Maya Silverman wins Women in Natural Sciences award

The award honors the graduate student’s work to help others shine.
Monday, October 17, 2022
Lucas Van Wyk Joel
UCI Physical Sciences Communications

Maya Silverman believes that anyone who wants to study the cosmos should be able to, regardless of their background.

Picture Credit:
Hana Schiff / UCI

Maya Silverman is an astrophysicist and a Ph.D. student in the UCI Department of Physics & Astronomy who does research into the nature of dark matter – matter scientists think makes up most of the matter in the universe, but which they’ve never directly observed.

But dark matter isn’t the only light in Silverman’s constellation. Early on in her journey to the stars, Silverman felt isolated as one of the only women in her college classes during her undergraduate studies at UC Santa Cruz. It was then that she decided she would work to remove that barrier, both for herself and for future generations of physicists.

“I created a vision for my future self as an astrophysicist who works hard to change the climate in the field,” said Silverman, who brought her vision to UC Irvine when she started here in 2019. “It’s a privilege to do this work, and I recognize that I am able to do it in part because of the privilege that I hold as a white, cisgendered and abled person with two parents who attended college.”

For her efforts in the realm of diversity, equity and inclusion, Silverman just received the School of Physical Sciences’ Women in Natural Sciences award – an honor that aims to foster the next generation of women leaders in science.

In 2020, Silverman became the Program Administrator of the Rising Stargirls outreach program, which, created by UCI Department of Physics & Astronomy Professor Aomawa Shields, provides opportunities for middle school girls from underrepresented backgrounds to learn about physics and astronomy.

Using materials developed by Professor Shields, Silverman redesigned a program called “The Universe: More Than Meets the Eye,” which allows students to engage with astronomy using theater, writing and the visual arts. This summer, Rising Stargirls ran their second virtual workshop with about 30 girls from across the country.

“I’m trying to put as much effort into initiatives like this as my research,” said Silverman, who’s also a leader in Physics & Astronomy programs like UNITY – short for Underrepresented Genders in Physics and Astronomy – which works to empower genders in physics that have been historically marginalized.

Silverman’s also an active in her department’s Committee on Inclusive Excellence, where until recently she was the only graduate student representative. She’s a fellow of Physics & Astronomy Community Excellence (PACE), which works to ensure new graduate students in the department receive the kind of mentoring they need to flourish at UCI, and she regularly participates in workshops geared toward learning from other universities how to better augment DEI efforts in her department.

Silverman’s path started when she was in high school, when a teacher named Dr.

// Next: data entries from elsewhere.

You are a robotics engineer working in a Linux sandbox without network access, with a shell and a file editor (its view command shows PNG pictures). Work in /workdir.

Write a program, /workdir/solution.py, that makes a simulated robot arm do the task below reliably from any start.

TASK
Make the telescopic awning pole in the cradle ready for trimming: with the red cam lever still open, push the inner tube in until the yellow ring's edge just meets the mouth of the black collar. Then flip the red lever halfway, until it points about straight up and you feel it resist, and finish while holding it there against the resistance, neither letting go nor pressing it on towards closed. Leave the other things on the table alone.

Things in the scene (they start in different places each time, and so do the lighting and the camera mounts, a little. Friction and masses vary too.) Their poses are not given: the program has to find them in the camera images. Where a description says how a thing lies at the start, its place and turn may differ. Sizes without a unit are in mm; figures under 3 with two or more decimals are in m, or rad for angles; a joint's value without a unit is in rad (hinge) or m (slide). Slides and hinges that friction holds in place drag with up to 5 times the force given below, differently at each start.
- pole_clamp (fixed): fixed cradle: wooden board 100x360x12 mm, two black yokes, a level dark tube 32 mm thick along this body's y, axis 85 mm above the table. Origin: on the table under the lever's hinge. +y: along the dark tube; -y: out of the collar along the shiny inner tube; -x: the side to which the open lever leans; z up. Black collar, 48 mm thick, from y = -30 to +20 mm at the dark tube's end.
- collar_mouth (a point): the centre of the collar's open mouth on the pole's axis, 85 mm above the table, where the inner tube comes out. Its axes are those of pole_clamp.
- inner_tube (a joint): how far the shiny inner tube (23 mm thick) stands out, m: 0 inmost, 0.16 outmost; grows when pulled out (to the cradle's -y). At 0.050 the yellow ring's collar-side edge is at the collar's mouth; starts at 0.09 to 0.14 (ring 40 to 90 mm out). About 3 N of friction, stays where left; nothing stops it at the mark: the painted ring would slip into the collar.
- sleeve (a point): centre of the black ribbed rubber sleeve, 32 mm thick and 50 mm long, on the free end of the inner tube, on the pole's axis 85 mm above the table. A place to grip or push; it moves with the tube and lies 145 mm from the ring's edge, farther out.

Paolo Carini helped her learn to ask a basic question about nature: Why?

If you ask “Why?” enough times, Silverman explained, you eventually reach questions that are the purview of physics, and, even more fundamentally, particle physics.

Silverman herself studies astro-particle physics as it relates to dark matter alongside UCI Professor Manoj Kaplinghat. Astrophysicists think that the gravitational effects of dark matter are responsible for holding galaxies like the Milky Way together, and dark matter, Silverman explained, exists around galaxies in the form of “halos” where the highest concentration of dark matter particles exist toward the center of a galaxy.

Silverman wants to learn about how dark matter particles act by looking at the Milky Way’s dark matter halo and the dark matter halos of satellite galaxies that orbit around the Milky Way.

“I compare simulations to observations,” Silverman said, with the aim of understanding how the interaction between dark matter particles may control how many dark matter halos and satellite galaxies exist around the Milky Way. She and Kaplinghat, alongside the dean of Physical Sciences, Professor James Bullock, just finished research detailing how dark matter particles interacting with one another may lead to dense cores in satellite galaxies through heat transfer from the hot, outer regions of halos to the cold, central regions. The work has been submitted for publication in the Monthly Notices of the Royal Astronomical Society.

“I'm so grateful to have received the Women in Natural Sciences award,” said Silverman. “I think it's so meaningful that the School of Physical Sciences is recognizing the importance of graduate students' work creating diversity, equity and inclusivity within our fields. There are so many awesome students doing this work and I hope the school continues to recognize them and their work.”